State and Local Tax Deduction: The New SALT Deduction Rules and What You Need to Know
By Patrick Diamond, CFP®
Over the past several years, the federal limit on the state and local tax deduction—known as the “SALT” deduction—has been a major issue for taxpayers in certain states like New York, New Jersey, Connecticut, Massachusetts — all states with higher income taxes or property taxes.
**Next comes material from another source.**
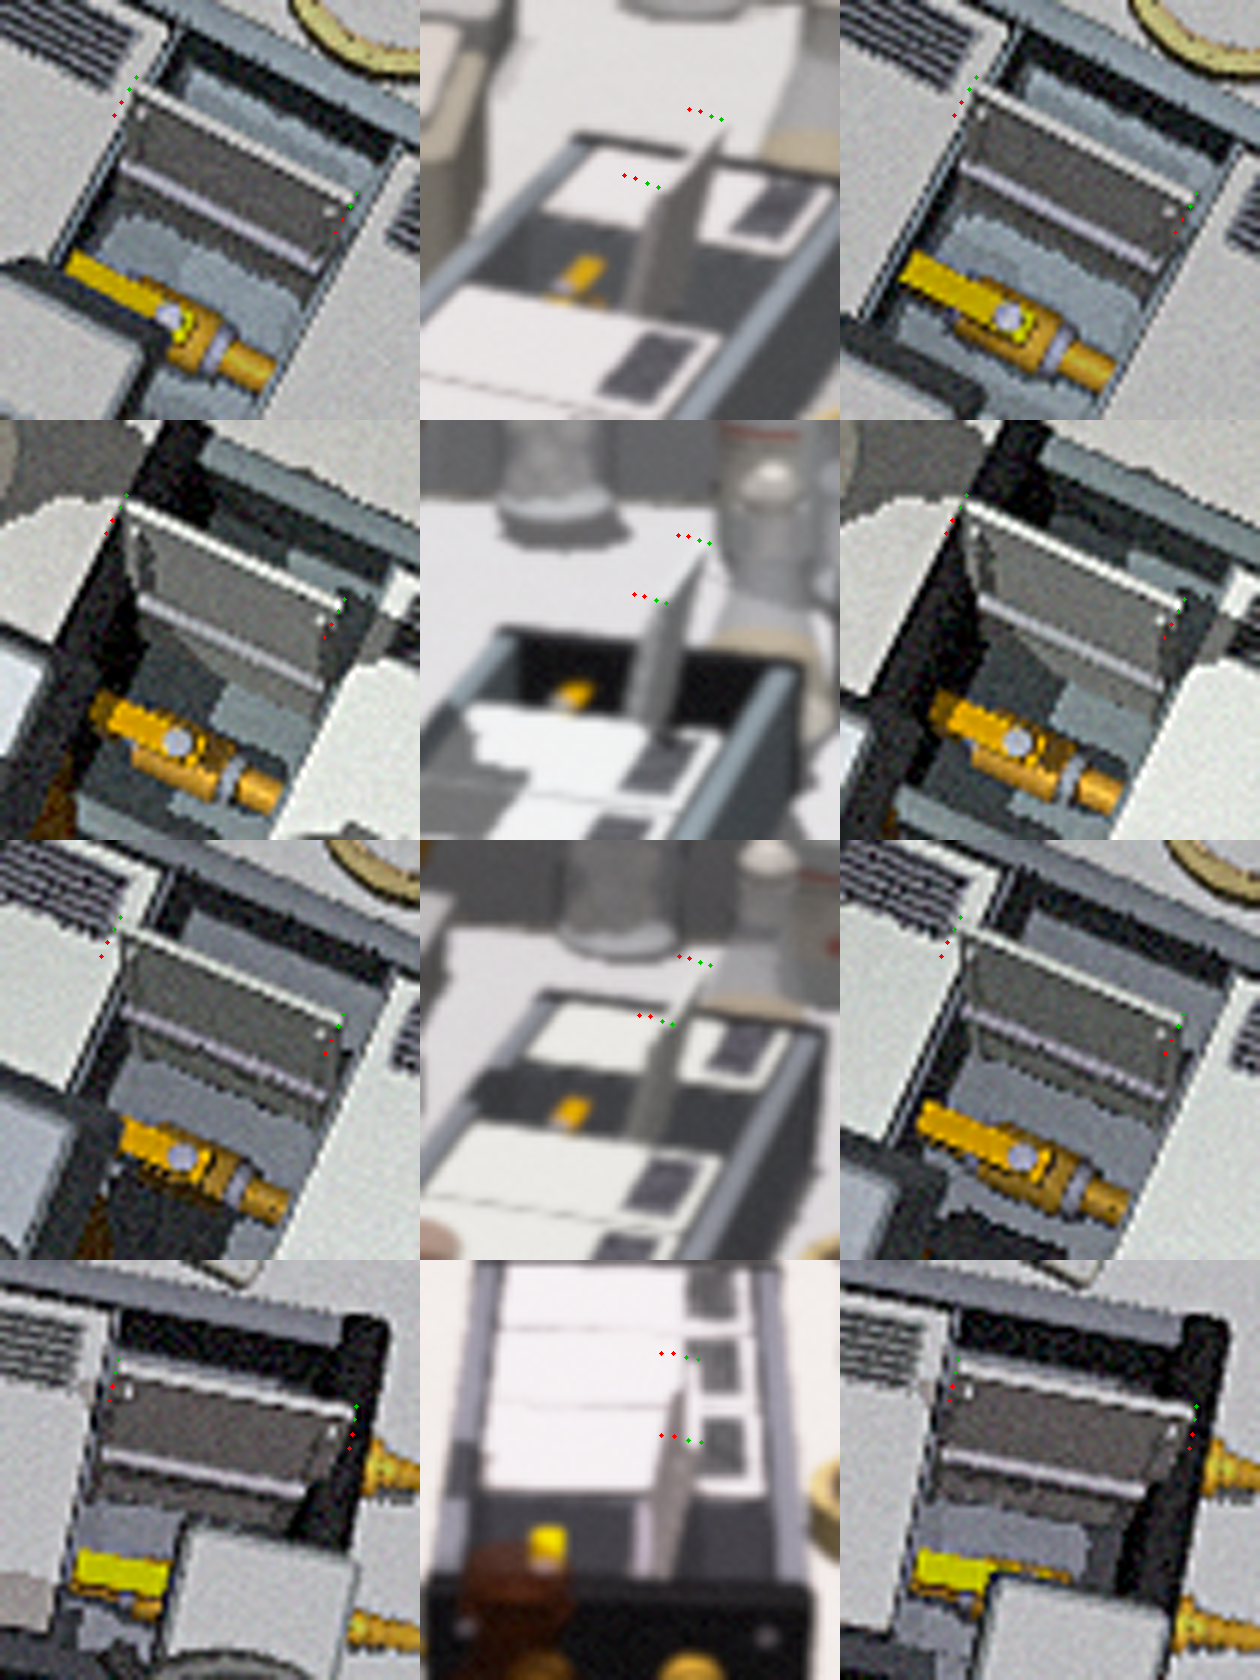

Under the 2017 tax law, this deduction was capped at $10,000, which significantly reduced tax benefits for many households.
A new law now updates that limit starting in 2025, with additional adjustments through 2029. Below is a summary to what’s changing, how the “phasedown” works, and which households may see the biggest impact.
TL;DNR Summary:
Key Numbers for 2025
New SALT Deduction Limit: $40,000
Phasedown Starts: MAGI > $500,000
Reduction Rate: 30% of income above the threshold
Minimum Deduction After Phasedown: $10,000
Deduction Reduced to Minimum at: MAGI of $600,000
Annual 1% Increases: 2026–2029
Cap Returns to $10,000: Beginning in 2030
1. The SALT Deduction Cap Increases to $40,000 in 2025
Beginning in 2025, the SALT deduction limit jumps from $10,000 to $40,000.
This means taxpayers who itemize will be able to deduct up to $40,000 of:
State income taxes
Local income taxes
Property taxes
This increase will be especially meaningful for residents of high-tax states such as New York, New Jersey, Connecticut, Massachusetts, California, and others.
2. Annual 1% Growth from 2026 through 2029
After 2025, the SALT deduction cap will grow by 1% per year:
Tax Year SALT Deduction Limit :
2025 $40,000
2026 $40,400
2027 $40,804
2028 $41,212
2029 $41,624
This growth is modest, but it helps the deduction keep pace with rising taxes and inflation.
3. Cap Reverts Back to $10,000 in 2030
Unless Congress changes the law again, the SALT deduction will drop back to the old $10,000 limit in 2030.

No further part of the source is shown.